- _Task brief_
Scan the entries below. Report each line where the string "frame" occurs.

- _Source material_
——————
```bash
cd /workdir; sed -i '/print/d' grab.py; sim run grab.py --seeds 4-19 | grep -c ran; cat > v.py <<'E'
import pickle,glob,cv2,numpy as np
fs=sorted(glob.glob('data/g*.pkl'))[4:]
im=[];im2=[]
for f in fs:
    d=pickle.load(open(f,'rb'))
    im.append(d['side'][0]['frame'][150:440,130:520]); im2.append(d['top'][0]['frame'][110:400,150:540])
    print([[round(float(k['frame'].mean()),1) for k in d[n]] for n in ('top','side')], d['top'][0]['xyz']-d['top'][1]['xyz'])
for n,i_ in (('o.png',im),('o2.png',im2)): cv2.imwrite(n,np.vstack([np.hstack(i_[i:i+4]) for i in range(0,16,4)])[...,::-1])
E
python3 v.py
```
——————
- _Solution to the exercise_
    im.append(d['side'][0]['frame'][150:440,130:520]); im2.append(d['top'][0]['frame'][110:400,150:540])
    print([[round(float(k['frame'].mean()),1) for k in d[n]] for n in ('top','side')], d['top'][0]['xyz']-d['top'][1]['xyz'])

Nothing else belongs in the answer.